Flotsametrics and the Floating World: How One Man's Obsession with Runaway Sneakers and Rubber Ducks Revolutionized Ocean Science

  • Curtis Ebbesmeyer &
  • Eric Scigliano
HarperCollins: 2009. 304 pp. $26.99, £16.99 9780061558412 | ISBN: 978-0-0615-5841-2

As I gaze down from the aeroplane window at the Arabian Sea, the irony that I'm flying around the world to talk about the impact of climate change and how to reduce carbon emissions is not lost on me. To get to my meeting without emitting any carbon, I could, like the ancient Norsemen, have ridden the ocean gyres to far-off lands. Although the excuse “Sorry I'm 3.4 years late but that's the Majid Gyre for you” would be original, it might not satisfy my audience. Yet it comes out of a new book on ocean currents by oceanographer Curtis Ebbesmeyer and journalist Eric Scigliano.

Curtis Ebbesmeyer has raised concerns that our seas are being choked by rubbish and plastic debris spilt from ships' containers. Credit: D. INGRAHAM

I say the Majid Gyre as this is what the authors unilaterally call the Indian Subtropical Gyre. And I say a precise 3.4 years because that is the period of a harmonic in the ocean's large-scale flow. Flotsametrics and the Floating World highlights that the 11 major gyres that determine the surface circulation of the oceans rotate with a fundamental tone of 13.4 years, with half, quarter (hence 3.4), eighth and sixteenth tones. The authors elegantly call this the 'music of the gyres'.

Credit: A. SEALE/IMAGEQUESTMARINE.COM

As I read on, however, my attention turns to my immediate surroundings. Plastic is everywhere: in the cabin lining, the chairs, the food trays and, let's face it, most of the airline food too. Virtually everything we use today is plastic, but our disposal of it is haphazard. As plastic objects break down into smaller and smaller particles, they disappear from view and from our minds but not from our environment. Most of this plastic will one day end up in the ocean.

Ebbesmeyer and Scigliano show — from journal papers, reports and their own observations — that the level of plastics building up in the sea, and particularly in the ocean gyres, is alarming. The North Pacific Subtropical Gyre has recently been dubbed the “Garbage Patch” by the media and by scientists; in places, plastic dust particles exceed phytoplankton in number.

Plastic bags are one source that has recently received a lot of attention. Some states in India have banned them, and even carrying one in the street incurs a penalty. This may be warranted. Although initial investigations of the environmental impact of ubiquitous microscopic plastic particles showed them to be benign roughage, recent research, covered in the book, flags up health issues. Chemicals from plastics can be carcinogens and 'endocrine disrupters' that mimic hormones such as oestrogen.

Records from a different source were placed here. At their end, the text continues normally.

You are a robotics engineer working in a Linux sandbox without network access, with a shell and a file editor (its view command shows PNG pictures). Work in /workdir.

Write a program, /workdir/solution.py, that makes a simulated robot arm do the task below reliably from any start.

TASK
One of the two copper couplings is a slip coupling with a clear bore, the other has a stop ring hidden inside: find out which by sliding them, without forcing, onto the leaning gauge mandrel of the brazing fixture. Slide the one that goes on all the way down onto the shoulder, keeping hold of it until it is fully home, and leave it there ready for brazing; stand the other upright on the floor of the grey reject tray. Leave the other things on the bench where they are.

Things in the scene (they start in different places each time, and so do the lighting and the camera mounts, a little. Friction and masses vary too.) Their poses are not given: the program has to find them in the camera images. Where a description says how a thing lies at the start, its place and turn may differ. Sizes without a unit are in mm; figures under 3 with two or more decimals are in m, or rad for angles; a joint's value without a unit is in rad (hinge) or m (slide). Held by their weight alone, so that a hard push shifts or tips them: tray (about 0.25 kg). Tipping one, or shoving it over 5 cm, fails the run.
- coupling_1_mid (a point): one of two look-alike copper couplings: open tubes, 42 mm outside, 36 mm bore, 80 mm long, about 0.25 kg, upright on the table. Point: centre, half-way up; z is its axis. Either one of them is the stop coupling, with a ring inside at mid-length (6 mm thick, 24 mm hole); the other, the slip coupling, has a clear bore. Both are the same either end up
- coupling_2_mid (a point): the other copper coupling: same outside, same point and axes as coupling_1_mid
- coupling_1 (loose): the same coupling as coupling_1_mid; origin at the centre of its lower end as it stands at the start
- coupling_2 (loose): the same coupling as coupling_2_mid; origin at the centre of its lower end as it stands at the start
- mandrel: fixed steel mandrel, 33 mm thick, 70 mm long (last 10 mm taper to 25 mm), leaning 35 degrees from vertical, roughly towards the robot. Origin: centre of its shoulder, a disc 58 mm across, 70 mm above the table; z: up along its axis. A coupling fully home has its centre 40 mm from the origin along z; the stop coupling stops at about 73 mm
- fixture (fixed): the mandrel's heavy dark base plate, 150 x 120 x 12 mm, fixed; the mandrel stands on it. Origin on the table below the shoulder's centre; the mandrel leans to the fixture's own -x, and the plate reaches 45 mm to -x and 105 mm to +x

It is not only plastics that find their way into the ocean through landfill and dumping at sea. Flotsam and jetsam also get caught in its endless gyres. Ships are not always obliged to report the loss of containers at sea, nor their contents, and many do not because it looks bad on their records. In international waters the law against such pollution is inefficient or unenforceable. Yet Ebbesmeyer has built much of his ocean-circulation research on the serendipitous finds of beachcombers and mariners — from container loads of plastic bath toys and trainers spilled from ships, to bodies and ghost vessels lost at sea.

Flotsametrics and the Floating World is a tale of climate change and its effect on ocean gyres, and of seas so choked with plastic that climate change may be the least of our problems. The book also touches on darker, intriguing issues, such as the fate of bodies in the marine environment. But there is good news here too, from the discovery of new drugs in marine organisms to how oceans have enabled the dispersal of human civilizations across Earth. Best of all, the book reads like a good story because of the autobiographical way in which Ebbesmeyer and Scigliano lead the reader through.

My own path through oceanography has been similar to Ebbesmeyer's. We both worked on similar problems; from slabs of water and their mixing to tracking spills, dead bodies and plastic ducks. In the 1970s and 1980s, oceanography involved more exploration and pure experimentation than is typical today — it was romantic and fun. We get more out of marine science now, using technological tools such as satellites, supercomputers, robotic drifters and acoustic probes. But we have also inherited a bureaucracy of targets, cost allocations and concerns over health and safety, and this change in culture comes through in Ebbesmeyer's story. Concern for safety is no bad thing. But picture the scene if we were to start oceanography from scratch today — “Yes, we're going out in very deep water with 10-metre waves, in a small metal container while operating high-voltage equipment and explosives.” We would be banned.

Whether you want to learn more about how the oceans tick or how we are affecting our environment, or to reminisce about science not being what it used to be, this is a very enjoyable, if at times dark, book. And I never did have to resort to the in-flight movie.